C#6.0 string interpolation localization

An interpolated string evaluates the block between the curly braces as a C# expression (e.g. {expression}, {1 + 1}, {person.FirstName}).

This means that the expressions in an interpolated string must reference names in the current context.

For example this statement will not compile:

var nameFormat = $"My name is {name}"; // Cannot use *name*
                                       // before it is declared
var name = "Fred";
WriteLine(nameFormat);

Similarly:

class Program
{
    const string interpolated = $"{firstName}"; // Name *firstName* does not exist
                                                // in the current context
    static void Main(string[] args)
    {
        var firstName = "fred";
        Console.WriteLine(interpolated);
        Console.ReadKey();
    }
}

To answer your question:

There is no current mechanism provided by the framework to evaluate interpolated strings at runtime. Therefore, you cannot store strings and interpolate on the fly out of the box.
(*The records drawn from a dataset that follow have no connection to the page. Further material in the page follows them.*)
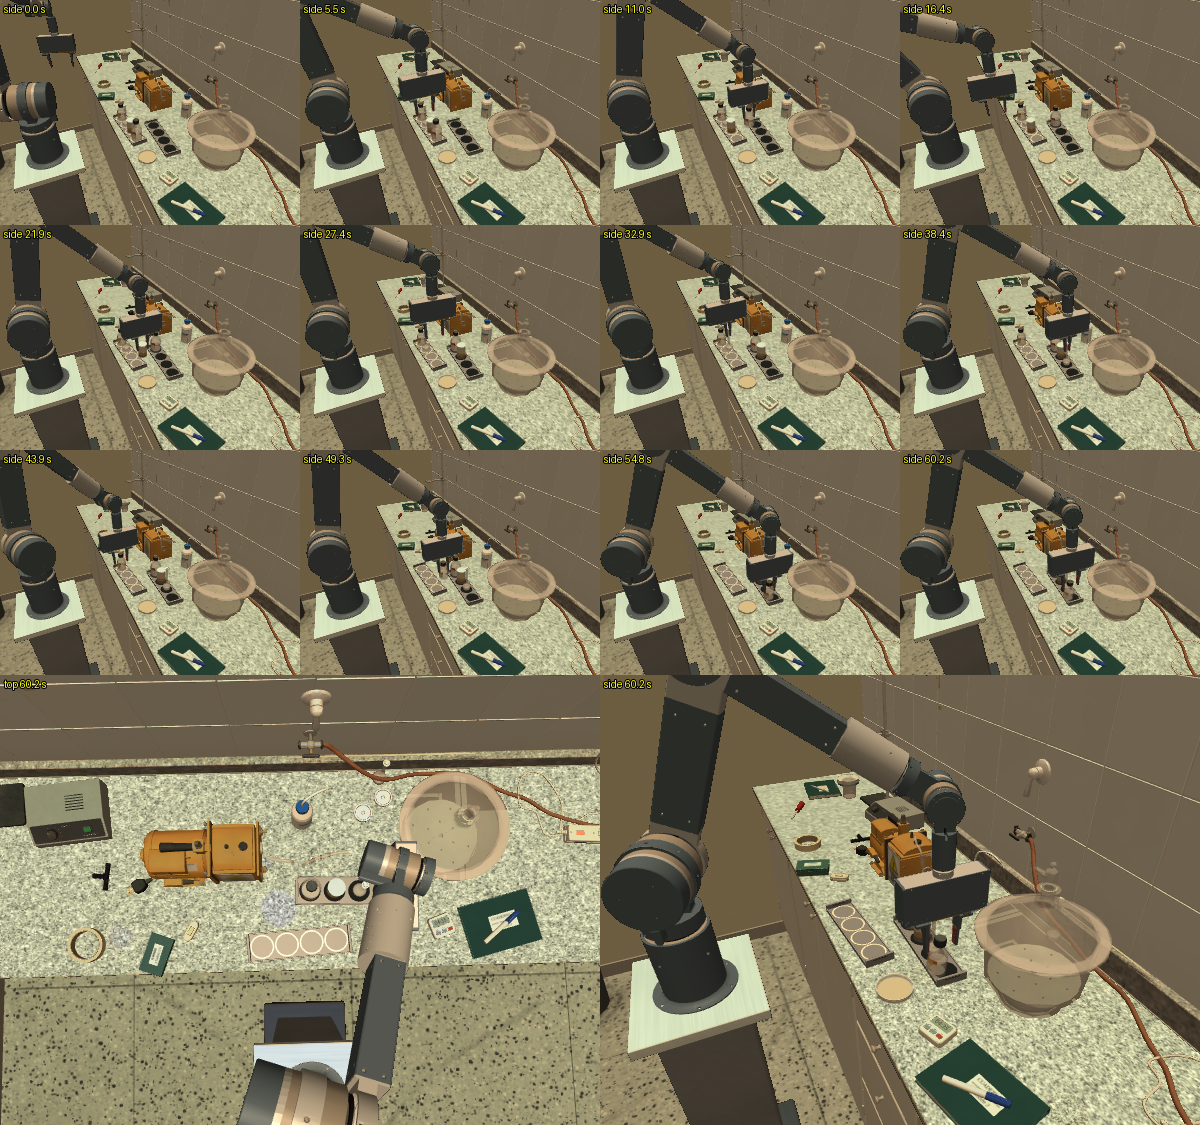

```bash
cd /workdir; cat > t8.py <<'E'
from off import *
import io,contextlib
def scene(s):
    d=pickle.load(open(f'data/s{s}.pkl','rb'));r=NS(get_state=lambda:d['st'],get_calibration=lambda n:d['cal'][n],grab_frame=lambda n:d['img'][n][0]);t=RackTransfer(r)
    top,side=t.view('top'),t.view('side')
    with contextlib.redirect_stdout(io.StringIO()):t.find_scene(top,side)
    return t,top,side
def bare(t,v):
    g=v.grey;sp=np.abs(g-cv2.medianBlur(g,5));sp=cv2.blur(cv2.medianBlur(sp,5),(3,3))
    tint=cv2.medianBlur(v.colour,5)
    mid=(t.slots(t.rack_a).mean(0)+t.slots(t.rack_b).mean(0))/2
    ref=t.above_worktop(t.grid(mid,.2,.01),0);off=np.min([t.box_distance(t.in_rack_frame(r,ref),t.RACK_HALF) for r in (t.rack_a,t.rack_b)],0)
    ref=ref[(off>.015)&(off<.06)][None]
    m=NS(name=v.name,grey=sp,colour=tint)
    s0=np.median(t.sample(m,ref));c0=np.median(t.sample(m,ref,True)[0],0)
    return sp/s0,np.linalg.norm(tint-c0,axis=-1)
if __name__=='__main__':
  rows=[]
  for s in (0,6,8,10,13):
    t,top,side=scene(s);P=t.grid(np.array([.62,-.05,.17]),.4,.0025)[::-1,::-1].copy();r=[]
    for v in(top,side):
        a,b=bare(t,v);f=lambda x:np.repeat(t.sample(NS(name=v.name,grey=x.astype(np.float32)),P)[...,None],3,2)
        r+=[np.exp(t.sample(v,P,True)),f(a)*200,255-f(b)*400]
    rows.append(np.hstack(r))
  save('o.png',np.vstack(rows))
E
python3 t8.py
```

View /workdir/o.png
There are libraries that exist that handle runtime interpolation of strings.


According to this discussion on the Roslyn codeplex site, string interpolation will likely not be compatible with resource files (emphasis mine):

String interpolation could be neater and easier to debug than either String.Format or concatenation...

Dim y = $"Robot {name} reporting
{coolant.name} levels are {coolant.level}
{reactor.name} levels are {reactor.level}"

However, this example is fishy. Most professional programmers won't be writing user-facing strings in code. Instead they'll be storing those strings in resources (.resw, .resx or .xlf) for reasons of localization. So there doesn't seem much use for string interpolation here.


As already said in previous answers: you currently cannot load the format string at runtime (e.g. from resource files) for string interpolation because it is used at compile time.

If you don't care about the compile time feature and just want to have named placeholders, you could use something like this extension method:

public static string StringFormat(this string input, Dictionary<string, object> elements)
{
    int i = 0;
    var values = new object[elements.Count];
    foreach (var elem in elements)
    {
        input = Regex.Replace(input, "{" + Regex.Escape(elem.Key) + "(?<format>[^}]+)?}", "{" + i + "${format}}");
        values[i++] = elem.Value;
    }
    return string.Format(input, values);
}

Be aware that you cannot have inline expressions like {i+1} here and that this is not code with best performance.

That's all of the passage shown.